PARIMO, theopini.id – Dinas Pendidikan dan Kebudayaan (Disdikbud) Parigi Moutong (Parimo), Sulawesi Tengah mengimbau satuan pendidikan jenjang TK hingga SMP, untuk menerima anak penyandang disabilitas saat pendaftaraan penimaan murid baru.
“Untuk tahun ajaran 2025-2026, setiap sekolah akan lebih ditekankan pada beberapa unsur, salah satunya memberikan perlakuan khusus bagi murid penyandang disabilitas. Jadi tidak boleh ada sekolah yang menolak jika siswa tersebut mendaftar,” tegas Kepala Bidang Manajemen Sekolah Dasar (SD) pada Disdikbud Parimo, Ibrahim di Parigi, Jum’at, 23 Mei 2025.
Baca Juga: Remaja Penyandang Disabilitas Tewas Terbakar di SLB Luwuk Banggai
Keputusan tersebut, menurutnya, sesuai dengan Peraturan Menteri Pendidikan Dasar dan Menengah (Permendikdasmen) Nomor 03 Tahun 2025 tentang Sistem Penerimaan Murid Baru (SPMB).
Di mana, setiap anak berhak memperoleh layanan proses penerimaan peserta didik baru yang non-diskriminatif, objektif, dan akuntabel.
Ketentuan ini, kata dia, juga menjadi pedoman bagi jenjang pendidikan dari TK hingga SMP dalam melaksanakan penerimaan murid baru.
“Dengan (aturan) ini sangat jelas, melarang keras sekolah untuk menolak. Apalagi sampai mengarahkan ke sekolah khusus,” katanya.
Meskipun akan mendapatkan perlakuan khusus, lanjut Ibrahim, murid baru penyandang disabilitas akan tetap mengikuti aturuan penerimaan, baik sistem zonasi, domisili dan sebagainya.
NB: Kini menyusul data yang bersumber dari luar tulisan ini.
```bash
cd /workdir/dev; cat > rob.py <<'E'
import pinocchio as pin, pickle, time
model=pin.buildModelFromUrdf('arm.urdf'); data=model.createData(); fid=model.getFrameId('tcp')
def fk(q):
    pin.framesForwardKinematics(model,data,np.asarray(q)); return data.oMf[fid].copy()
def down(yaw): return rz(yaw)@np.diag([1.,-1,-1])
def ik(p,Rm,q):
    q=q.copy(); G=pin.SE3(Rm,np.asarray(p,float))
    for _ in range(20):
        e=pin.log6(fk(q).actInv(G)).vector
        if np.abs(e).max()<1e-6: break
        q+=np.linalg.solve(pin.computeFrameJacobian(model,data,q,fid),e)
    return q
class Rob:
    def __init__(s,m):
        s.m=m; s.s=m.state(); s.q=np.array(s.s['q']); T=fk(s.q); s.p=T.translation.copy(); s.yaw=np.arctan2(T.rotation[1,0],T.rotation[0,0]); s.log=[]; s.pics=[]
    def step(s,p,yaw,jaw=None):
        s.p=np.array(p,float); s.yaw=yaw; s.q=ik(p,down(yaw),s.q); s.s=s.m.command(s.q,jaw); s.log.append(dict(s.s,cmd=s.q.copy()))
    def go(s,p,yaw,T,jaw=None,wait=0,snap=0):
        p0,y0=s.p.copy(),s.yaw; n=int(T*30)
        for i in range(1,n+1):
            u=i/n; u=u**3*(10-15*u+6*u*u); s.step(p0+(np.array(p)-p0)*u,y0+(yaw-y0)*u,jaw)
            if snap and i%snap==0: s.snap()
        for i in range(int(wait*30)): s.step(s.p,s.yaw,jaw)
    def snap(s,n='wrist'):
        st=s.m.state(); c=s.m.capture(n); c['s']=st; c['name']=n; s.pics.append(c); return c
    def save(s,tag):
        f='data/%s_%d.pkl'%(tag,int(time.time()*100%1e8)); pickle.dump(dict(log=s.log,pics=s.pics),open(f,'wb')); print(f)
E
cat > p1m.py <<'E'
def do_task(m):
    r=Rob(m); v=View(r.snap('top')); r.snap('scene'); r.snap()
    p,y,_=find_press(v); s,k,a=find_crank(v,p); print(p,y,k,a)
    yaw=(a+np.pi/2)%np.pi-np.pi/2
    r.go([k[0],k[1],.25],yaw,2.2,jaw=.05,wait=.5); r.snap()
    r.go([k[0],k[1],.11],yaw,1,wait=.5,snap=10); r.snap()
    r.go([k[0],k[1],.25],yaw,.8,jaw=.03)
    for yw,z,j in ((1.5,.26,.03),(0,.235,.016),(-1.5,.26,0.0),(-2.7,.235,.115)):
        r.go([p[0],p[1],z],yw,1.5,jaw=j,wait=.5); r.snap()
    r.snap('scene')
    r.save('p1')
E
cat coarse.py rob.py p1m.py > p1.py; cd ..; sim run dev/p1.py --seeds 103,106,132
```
Selain itu, dalam SPMB juga ditekankan agar satuan pendidikan semua jenjang memerhatikam umur anak sebagai calon murid baru.
Baca Juga: 10 Penyandang Disabilitas di Parimo Akan Dapat Bantuan Kursi Roda
Untuk jenjang SD, harus tujuh tahun. Apabila di bawah usia tersebut, melampirkan surat keterangan dari dokter Psikolog, yang menyatakan kemampuan berpikir anak minimal lima tahun enam bulan.
“Untuk jenjang SMP sendiri, wajib tujuh belas tahun yang disertai dengan ijazah dari satuan pendidikan sebelumnya,” pungkasnya.